Ukraine: Russia to cut natural gas from Finland

Copenhagen, Denmark –

Russia will cut off natural gas to Finland after the Nordic country which applied for NATO membership this week refused President Vladimir Putin’s request to pay in rubles, Finland’s state-owned energy company said on Friday, the latest escalation on European energy amid war in Ukraine.

Finland is the latest country to lose energy supply, which is used to generate electricity and the power industry, after rejecting Russia’s decree. Poland and Bulgaria were cut off late last month but, along with Finland, were relatively minor customers who had prepared to move away from Russian natural gas.

Putin said “unfriendly foreign buyers” are opening two accounts in state-owned Gazprombank, one to pay in euros and dollars as specified in the contracts and the other in roubles. Italian energy company Eni said this week it was “initiating procedures” to open an account in euros and roubles.

The European Commission, the European Union’s executive body, said the system does not violate EU sanctions if countries make payment in the currency specified in their contracts and then officially report that the payment process is finished.
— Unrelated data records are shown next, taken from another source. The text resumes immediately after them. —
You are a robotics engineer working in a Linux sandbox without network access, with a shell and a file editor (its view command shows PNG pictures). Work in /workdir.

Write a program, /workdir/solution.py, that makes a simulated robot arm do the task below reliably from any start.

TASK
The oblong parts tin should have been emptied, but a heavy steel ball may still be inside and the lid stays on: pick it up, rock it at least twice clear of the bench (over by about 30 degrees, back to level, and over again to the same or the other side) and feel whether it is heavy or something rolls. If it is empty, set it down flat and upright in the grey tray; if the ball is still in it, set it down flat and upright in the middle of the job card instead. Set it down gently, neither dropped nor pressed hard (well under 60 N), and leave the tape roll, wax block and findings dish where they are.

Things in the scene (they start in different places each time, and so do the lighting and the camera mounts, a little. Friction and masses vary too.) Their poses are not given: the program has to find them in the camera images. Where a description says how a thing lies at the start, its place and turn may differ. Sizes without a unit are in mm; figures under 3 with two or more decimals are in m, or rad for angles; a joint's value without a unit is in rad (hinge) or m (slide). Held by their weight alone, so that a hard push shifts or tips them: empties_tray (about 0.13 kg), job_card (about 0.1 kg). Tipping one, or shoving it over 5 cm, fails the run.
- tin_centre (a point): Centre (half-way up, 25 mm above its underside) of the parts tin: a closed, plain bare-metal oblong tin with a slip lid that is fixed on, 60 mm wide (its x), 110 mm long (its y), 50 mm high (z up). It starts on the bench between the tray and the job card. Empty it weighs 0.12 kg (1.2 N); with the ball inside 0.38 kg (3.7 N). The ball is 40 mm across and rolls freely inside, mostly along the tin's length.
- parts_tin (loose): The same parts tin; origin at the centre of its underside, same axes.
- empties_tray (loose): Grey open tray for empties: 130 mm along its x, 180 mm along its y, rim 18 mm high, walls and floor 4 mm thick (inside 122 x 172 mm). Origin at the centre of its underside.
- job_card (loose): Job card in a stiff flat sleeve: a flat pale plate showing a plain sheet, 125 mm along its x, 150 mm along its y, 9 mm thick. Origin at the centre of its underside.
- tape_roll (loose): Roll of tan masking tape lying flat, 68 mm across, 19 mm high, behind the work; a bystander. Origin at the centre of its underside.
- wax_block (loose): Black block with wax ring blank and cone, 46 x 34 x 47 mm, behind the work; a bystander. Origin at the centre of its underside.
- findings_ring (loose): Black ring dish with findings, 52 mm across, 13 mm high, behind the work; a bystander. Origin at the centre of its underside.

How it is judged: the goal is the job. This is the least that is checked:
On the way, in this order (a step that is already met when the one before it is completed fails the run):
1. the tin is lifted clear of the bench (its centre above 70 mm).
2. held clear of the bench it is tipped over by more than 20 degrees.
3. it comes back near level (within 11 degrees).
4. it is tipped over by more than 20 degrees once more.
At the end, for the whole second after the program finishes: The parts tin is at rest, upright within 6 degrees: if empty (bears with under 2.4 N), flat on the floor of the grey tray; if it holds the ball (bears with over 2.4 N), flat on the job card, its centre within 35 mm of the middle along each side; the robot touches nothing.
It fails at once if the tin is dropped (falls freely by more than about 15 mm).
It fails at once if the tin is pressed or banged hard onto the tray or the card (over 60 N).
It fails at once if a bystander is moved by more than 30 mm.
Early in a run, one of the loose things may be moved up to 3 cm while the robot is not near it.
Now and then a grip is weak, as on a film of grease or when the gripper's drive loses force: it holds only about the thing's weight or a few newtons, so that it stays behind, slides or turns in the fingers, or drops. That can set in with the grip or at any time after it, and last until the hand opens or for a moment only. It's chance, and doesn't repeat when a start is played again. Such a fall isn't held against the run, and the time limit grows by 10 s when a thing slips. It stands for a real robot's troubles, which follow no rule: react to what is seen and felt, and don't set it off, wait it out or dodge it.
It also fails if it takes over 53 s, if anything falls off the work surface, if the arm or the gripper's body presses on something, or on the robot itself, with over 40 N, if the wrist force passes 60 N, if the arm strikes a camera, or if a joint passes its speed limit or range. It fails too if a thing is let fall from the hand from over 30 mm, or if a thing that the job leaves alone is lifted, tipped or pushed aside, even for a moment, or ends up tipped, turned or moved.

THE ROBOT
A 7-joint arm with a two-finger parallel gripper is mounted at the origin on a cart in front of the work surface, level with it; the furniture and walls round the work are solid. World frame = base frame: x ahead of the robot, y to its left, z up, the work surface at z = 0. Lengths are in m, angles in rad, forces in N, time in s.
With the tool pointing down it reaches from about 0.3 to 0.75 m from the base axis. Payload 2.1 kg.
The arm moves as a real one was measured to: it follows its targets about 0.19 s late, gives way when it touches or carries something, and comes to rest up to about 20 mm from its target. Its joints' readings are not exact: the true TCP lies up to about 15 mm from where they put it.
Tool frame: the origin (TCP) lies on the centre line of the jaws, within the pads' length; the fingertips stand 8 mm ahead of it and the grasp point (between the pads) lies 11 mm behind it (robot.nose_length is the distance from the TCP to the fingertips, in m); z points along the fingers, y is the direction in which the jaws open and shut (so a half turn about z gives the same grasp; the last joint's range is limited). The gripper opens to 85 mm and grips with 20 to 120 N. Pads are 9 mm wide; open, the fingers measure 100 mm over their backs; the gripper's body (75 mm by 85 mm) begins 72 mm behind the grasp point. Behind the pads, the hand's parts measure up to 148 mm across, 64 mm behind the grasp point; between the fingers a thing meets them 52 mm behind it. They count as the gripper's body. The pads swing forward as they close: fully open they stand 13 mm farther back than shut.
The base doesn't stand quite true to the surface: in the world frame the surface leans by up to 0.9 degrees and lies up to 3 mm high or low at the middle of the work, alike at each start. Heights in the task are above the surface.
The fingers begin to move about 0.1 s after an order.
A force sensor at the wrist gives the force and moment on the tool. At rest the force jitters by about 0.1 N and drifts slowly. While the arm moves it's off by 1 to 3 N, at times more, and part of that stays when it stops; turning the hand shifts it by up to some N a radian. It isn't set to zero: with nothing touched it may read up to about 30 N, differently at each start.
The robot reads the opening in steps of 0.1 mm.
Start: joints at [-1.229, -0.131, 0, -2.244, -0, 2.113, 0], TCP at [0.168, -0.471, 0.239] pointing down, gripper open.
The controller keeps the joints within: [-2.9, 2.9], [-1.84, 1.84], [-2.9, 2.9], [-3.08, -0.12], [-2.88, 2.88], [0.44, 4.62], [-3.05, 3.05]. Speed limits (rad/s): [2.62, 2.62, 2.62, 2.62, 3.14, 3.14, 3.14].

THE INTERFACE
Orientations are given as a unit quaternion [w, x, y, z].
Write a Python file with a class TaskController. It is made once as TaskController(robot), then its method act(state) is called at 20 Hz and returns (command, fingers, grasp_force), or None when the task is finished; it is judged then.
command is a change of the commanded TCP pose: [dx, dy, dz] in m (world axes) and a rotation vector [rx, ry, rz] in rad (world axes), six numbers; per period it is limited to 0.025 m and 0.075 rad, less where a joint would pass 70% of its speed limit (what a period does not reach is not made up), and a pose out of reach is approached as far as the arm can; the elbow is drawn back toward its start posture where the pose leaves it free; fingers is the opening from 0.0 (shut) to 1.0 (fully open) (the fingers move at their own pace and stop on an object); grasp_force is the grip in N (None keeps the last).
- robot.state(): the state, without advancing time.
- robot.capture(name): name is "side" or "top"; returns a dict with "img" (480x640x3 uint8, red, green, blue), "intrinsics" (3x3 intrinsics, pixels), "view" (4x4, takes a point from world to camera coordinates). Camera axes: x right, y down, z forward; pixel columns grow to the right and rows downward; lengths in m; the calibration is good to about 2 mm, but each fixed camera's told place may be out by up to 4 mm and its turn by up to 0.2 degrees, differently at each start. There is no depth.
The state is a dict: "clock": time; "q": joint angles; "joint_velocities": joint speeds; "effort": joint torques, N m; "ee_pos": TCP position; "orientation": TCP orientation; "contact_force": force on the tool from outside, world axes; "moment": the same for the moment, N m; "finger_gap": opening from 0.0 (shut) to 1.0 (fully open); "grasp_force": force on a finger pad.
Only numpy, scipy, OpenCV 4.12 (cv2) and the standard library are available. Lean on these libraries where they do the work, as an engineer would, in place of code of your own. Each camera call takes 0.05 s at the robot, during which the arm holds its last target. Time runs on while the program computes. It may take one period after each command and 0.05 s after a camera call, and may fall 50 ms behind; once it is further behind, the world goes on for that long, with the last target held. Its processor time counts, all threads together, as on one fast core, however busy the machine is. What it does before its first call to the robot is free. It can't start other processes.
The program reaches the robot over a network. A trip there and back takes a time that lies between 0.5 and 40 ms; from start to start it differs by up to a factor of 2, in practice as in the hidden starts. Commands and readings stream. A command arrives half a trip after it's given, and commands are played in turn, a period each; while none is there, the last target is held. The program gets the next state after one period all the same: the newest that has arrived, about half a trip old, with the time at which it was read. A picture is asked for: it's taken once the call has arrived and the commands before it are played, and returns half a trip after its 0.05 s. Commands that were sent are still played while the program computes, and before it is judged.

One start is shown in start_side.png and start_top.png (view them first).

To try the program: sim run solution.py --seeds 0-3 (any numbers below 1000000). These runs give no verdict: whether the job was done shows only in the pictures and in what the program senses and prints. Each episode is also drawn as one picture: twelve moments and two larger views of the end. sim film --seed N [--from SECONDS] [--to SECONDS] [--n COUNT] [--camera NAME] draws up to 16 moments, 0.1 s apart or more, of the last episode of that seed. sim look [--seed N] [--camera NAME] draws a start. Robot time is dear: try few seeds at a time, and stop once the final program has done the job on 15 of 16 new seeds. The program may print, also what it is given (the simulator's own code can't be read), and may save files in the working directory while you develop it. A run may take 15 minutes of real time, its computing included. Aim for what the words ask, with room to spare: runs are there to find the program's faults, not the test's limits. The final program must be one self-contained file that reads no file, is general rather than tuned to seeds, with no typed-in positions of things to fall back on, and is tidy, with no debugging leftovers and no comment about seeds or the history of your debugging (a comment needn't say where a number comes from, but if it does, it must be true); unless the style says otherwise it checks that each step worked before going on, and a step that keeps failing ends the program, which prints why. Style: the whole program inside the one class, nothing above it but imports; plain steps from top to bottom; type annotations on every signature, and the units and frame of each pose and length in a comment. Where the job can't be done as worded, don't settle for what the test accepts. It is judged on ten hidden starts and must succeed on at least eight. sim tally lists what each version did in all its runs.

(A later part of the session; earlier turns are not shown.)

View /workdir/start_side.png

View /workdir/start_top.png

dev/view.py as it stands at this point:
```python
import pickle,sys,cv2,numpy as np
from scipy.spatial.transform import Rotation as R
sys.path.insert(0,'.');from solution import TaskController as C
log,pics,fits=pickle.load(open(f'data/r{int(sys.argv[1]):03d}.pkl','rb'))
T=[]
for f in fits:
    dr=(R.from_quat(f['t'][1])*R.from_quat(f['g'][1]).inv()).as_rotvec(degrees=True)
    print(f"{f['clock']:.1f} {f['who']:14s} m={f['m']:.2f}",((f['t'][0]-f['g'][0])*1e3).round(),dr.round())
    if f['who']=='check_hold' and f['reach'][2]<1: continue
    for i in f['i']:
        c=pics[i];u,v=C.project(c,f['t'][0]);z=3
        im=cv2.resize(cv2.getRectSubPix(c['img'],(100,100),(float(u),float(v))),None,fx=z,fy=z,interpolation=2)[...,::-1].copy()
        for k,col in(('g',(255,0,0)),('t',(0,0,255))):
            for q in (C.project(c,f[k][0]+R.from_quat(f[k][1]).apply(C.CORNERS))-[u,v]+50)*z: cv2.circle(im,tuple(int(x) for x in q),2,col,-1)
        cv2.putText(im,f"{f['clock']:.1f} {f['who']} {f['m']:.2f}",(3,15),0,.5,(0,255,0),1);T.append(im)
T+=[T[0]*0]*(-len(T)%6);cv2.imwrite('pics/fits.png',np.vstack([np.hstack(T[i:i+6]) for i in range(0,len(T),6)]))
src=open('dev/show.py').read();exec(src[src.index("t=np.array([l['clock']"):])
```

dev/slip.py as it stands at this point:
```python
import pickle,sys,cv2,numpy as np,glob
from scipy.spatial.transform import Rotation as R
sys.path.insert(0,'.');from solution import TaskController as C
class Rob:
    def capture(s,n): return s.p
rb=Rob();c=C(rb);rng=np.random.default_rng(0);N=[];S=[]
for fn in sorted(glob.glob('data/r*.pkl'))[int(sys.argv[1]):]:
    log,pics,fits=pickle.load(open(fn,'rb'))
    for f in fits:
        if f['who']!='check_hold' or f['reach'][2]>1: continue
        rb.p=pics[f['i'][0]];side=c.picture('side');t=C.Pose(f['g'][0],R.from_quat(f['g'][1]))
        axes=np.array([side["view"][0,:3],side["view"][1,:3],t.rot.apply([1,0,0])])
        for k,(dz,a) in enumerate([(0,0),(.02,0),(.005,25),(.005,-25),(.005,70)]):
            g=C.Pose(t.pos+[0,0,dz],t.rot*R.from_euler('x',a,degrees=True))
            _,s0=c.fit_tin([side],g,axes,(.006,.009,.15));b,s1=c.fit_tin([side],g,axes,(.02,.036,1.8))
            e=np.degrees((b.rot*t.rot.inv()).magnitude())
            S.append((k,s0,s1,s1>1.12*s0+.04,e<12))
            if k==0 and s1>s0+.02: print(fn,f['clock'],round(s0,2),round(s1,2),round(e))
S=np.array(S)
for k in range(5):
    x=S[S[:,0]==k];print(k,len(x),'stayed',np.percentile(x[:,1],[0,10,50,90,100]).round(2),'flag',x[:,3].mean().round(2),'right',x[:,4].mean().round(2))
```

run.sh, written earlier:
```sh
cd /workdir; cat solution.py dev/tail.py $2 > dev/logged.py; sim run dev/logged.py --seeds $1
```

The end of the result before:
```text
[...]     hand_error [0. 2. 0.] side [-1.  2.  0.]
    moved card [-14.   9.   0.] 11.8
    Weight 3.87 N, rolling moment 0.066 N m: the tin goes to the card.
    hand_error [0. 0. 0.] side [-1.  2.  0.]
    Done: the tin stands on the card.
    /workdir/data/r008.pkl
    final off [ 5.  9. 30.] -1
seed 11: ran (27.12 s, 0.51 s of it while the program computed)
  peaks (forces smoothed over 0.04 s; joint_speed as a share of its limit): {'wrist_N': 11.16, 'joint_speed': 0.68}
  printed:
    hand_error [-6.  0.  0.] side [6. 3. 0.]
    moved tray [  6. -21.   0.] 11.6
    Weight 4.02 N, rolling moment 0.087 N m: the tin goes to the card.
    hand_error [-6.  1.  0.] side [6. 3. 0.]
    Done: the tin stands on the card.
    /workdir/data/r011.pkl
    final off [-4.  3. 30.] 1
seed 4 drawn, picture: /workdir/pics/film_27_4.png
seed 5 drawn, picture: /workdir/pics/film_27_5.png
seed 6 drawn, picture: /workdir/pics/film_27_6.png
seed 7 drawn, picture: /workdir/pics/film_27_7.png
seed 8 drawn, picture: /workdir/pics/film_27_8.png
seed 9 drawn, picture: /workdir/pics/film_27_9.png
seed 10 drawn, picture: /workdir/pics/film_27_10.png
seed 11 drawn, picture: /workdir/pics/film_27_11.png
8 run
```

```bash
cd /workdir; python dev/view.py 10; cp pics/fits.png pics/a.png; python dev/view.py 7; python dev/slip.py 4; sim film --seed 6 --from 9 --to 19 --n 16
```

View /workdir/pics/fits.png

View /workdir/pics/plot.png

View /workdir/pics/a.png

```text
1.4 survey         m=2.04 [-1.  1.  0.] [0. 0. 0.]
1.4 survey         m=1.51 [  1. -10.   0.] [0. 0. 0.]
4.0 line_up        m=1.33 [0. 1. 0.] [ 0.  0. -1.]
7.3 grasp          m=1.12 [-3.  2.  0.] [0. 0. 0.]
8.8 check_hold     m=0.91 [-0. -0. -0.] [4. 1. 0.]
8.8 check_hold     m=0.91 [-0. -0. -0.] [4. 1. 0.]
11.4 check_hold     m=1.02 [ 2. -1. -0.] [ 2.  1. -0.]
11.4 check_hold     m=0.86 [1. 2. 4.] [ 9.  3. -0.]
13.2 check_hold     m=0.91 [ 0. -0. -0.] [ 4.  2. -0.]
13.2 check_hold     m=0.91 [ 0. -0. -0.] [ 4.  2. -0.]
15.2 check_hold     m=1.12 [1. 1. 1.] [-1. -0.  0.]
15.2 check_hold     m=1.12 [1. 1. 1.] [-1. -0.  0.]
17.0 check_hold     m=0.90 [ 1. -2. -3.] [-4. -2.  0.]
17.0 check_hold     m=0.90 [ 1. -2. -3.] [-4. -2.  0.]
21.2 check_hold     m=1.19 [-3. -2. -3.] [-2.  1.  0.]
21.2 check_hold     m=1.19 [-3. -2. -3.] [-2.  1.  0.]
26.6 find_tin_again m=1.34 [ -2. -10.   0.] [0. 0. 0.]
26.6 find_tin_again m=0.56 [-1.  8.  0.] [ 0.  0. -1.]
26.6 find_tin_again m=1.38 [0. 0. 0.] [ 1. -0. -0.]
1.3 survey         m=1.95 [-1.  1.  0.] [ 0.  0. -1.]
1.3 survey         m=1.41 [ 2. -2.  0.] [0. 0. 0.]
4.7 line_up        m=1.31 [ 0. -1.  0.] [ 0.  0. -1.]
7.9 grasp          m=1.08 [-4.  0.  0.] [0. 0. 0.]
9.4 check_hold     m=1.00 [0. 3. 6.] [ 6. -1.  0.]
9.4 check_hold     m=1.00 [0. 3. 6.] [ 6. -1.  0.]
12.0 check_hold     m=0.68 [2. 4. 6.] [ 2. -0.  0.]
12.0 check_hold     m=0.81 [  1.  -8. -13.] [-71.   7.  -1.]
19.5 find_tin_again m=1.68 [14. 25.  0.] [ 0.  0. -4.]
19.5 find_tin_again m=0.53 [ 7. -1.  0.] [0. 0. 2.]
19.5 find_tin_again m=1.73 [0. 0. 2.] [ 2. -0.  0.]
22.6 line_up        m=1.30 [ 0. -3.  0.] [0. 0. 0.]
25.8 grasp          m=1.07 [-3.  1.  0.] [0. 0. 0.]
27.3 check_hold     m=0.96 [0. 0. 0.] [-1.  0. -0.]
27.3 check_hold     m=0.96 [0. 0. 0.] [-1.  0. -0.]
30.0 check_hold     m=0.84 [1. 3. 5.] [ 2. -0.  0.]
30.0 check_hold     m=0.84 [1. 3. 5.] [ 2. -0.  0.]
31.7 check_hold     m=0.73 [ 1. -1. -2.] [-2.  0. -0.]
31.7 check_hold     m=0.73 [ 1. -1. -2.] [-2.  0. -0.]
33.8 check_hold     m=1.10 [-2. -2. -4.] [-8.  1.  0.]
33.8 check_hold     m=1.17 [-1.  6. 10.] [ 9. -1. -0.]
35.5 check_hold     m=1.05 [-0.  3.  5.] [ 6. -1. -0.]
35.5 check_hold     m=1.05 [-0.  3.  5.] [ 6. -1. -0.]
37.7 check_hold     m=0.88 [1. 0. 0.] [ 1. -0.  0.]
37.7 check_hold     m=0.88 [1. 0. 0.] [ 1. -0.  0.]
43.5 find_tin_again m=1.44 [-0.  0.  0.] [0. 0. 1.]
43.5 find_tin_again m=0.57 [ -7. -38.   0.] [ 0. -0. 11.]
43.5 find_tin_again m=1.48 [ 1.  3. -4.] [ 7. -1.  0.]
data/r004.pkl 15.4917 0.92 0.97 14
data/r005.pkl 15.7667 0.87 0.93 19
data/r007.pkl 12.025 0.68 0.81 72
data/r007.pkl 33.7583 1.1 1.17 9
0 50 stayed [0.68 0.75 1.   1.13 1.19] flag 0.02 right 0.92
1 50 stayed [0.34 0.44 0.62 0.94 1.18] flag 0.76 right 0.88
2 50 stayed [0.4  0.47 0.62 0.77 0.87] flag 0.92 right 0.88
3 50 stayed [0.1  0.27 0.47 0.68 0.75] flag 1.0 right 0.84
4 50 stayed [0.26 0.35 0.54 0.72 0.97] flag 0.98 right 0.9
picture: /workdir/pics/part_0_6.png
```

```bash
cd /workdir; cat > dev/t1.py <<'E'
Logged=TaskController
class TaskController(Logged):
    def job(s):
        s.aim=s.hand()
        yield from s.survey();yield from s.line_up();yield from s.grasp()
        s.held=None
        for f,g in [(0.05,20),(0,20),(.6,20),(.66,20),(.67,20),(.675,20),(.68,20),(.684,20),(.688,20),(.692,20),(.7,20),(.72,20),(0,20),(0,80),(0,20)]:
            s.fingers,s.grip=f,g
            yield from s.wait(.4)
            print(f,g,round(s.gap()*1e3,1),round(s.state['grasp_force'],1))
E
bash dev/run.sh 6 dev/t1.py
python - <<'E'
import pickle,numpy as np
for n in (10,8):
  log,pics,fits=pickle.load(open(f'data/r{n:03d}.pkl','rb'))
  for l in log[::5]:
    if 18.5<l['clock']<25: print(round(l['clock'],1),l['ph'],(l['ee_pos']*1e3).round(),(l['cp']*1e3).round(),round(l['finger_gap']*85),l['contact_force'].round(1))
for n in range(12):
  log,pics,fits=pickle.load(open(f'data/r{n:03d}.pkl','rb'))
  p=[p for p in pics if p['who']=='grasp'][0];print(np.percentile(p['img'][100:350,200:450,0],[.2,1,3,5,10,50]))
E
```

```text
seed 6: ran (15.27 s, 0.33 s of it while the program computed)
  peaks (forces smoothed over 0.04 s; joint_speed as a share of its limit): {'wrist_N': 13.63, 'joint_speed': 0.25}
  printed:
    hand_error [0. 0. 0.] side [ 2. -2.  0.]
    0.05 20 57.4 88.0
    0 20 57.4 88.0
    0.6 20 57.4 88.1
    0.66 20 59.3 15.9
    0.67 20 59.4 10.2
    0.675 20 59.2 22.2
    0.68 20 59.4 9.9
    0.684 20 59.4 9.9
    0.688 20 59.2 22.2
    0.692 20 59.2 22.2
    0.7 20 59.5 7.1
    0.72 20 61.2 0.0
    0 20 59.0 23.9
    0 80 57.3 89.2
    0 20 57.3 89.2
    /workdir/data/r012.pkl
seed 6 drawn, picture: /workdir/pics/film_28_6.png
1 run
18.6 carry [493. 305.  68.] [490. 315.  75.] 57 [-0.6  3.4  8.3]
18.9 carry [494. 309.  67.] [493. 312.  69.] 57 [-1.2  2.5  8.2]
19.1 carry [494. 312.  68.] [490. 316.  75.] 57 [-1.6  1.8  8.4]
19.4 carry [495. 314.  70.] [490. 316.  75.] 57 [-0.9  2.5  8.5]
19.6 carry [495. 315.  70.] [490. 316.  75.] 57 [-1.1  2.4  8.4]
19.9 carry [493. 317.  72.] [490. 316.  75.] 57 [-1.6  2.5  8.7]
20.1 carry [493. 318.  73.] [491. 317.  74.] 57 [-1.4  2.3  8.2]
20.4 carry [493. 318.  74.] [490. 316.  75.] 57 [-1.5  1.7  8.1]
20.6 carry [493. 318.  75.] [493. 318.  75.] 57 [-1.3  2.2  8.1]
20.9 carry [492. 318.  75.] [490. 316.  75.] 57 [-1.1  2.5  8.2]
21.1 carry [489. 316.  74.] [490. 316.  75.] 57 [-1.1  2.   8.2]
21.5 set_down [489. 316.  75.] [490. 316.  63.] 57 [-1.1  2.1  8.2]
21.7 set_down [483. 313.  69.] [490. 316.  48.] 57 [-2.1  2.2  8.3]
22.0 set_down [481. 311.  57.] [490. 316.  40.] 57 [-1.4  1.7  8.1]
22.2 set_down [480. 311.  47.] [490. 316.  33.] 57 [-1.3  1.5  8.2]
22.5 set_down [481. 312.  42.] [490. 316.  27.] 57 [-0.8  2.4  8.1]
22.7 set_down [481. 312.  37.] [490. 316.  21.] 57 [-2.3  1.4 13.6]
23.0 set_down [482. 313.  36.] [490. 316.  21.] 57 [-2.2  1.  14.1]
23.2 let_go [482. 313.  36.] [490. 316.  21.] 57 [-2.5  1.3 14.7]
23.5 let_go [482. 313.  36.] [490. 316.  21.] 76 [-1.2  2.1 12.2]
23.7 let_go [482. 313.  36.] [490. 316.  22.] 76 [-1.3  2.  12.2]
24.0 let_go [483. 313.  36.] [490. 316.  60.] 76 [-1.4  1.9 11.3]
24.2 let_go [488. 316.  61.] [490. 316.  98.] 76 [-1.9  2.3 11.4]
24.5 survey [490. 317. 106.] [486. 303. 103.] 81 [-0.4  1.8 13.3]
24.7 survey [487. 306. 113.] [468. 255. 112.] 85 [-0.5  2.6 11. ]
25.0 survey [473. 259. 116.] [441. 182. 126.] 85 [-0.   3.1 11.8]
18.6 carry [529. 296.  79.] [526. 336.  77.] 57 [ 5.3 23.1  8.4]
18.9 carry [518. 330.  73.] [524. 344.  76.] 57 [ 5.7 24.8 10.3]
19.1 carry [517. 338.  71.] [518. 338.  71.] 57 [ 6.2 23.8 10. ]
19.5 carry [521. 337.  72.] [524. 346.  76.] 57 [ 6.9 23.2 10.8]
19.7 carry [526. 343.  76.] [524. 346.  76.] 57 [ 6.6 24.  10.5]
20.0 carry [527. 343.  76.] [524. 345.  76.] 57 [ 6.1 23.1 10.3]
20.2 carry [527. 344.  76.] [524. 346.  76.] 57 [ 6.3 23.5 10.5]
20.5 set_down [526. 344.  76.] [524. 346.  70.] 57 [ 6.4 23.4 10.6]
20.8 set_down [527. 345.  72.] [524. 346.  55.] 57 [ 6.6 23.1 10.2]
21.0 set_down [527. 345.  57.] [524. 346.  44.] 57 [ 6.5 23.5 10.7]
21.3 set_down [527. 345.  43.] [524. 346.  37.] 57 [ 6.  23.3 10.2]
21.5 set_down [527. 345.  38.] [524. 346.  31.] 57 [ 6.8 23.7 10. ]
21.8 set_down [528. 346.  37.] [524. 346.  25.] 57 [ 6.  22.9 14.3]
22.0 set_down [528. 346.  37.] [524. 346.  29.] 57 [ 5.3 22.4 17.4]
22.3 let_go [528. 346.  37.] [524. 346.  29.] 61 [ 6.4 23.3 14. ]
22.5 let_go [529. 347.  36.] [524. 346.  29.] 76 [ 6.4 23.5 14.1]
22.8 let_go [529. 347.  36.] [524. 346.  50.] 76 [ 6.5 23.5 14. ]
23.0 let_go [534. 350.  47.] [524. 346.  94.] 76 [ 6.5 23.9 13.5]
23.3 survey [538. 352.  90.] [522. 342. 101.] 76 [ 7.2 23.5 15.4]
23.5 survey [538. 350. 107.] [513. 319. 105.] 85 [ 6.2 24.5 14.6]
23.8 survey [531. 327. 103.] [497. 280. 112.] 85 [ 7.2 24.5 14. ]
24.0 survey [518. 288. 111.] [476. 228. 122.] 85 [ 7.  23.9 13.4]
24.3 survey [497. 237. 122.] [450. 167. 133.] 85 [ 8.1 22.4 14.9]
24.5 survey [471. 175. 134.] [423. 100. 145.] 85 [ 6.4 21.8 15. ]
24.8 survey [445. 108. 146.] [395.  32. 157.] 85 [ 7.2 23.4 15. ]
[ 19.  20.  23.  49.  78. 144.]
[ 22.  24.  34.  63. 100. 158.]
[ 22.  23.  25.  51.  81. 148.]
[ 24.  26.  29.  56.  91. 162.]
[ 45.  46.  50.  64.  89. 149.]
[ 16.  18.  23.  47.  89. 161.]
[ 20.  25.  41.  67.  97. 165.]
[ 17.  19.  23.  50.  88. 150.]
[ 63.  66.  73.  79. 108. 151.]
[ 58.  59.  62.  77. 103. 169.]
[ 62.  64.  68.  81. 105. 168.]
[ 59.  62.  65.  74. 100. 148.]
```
But he says opening a second ruble account would violate the sanctions.

This left countries scrambling to decide what to do next. Analysts say the EU’s position is ambiguous enough to allow the Kremlin to keep trying to undermine the unity of the 27 member countries, but losing big European customers like Italy and Germany would cost Russia dearly. . It comes as Europe tries to reduce its dependence on Russian oil and gas to avoid pouring hundreds of millions into Putin’s war chest every day, but to build up enough reserves before winter from the scarce world reserves.

Finland has refused the new payment system, with energy company Gasum saying its supply from Russia will be cut off on Saturday.

CEO Mika Wiljanen called the cut “very regrettable”.

But “provided there are no disruptions to the gas transmission network, we will be able to supply all of our customers with gas in the coming months,” Wiljanen said.

Natural gas accounted for just 6% of Finland’s total energy consumption in 2020, Finnish broadcaster YLE said. Almost all of this gas came from Russia. This pales in comparison to major importers like Italy and Germany, which get 40% and 35% of their gas from Russia, respectively.

According to Finland’s Gasum, Russian energy giant Gazprom said in April that future payments under its supply contract should be made in rubles instead of euros.

The cut was announced the same week that Finland, along with Sweden, applied to join the NATO military organization, marking one of the biggest geopolitical ramifications of the war that could rewrite Europe’s security map. ‘Europe.

The gas cut “has more to do with the sanctions and the fact that they want to be paid in rubles” than with Finland’s NATO bid, said Charly Salonius-Pasternak, an analyst at the Finnish Institute international affairs in Helsinki.

“Russia uses its energy as a weapon in its geopolitical thinking,” he said. “It will have little impact on Finland, which has diversified its energy (sources) in recent years. »

The Helsinki government said on Friday it had signed a 10-year lease for a floating liquefied natural gas terminal in the Gulf of Finland and that the necessary port structures will be built along the coasts of the Nordic country and the Estonia, said Economy Minister Mika Lintila. in a report.

It “will play a major role in securing the gas supply for Finnish industry,” Lintila said. The ship should be ready to operate by next winter.

Finland and Estonia have cooperated to lease the LNG terminal, which will provide enough storage and supply capacity to allow Russian gas to be phased out in neighboring countries, Gasgrid Finland, the transmission grid company, said. A gas pipeline between the neighbors will allow gas to be imported from the Baltic States instead of Russia.

Meanwhile, Italian firm Eni said on Tuesday it was preparing to follow Putin’s decree “in view of the imminent payment due in the coming days”, but disagreed with the changes.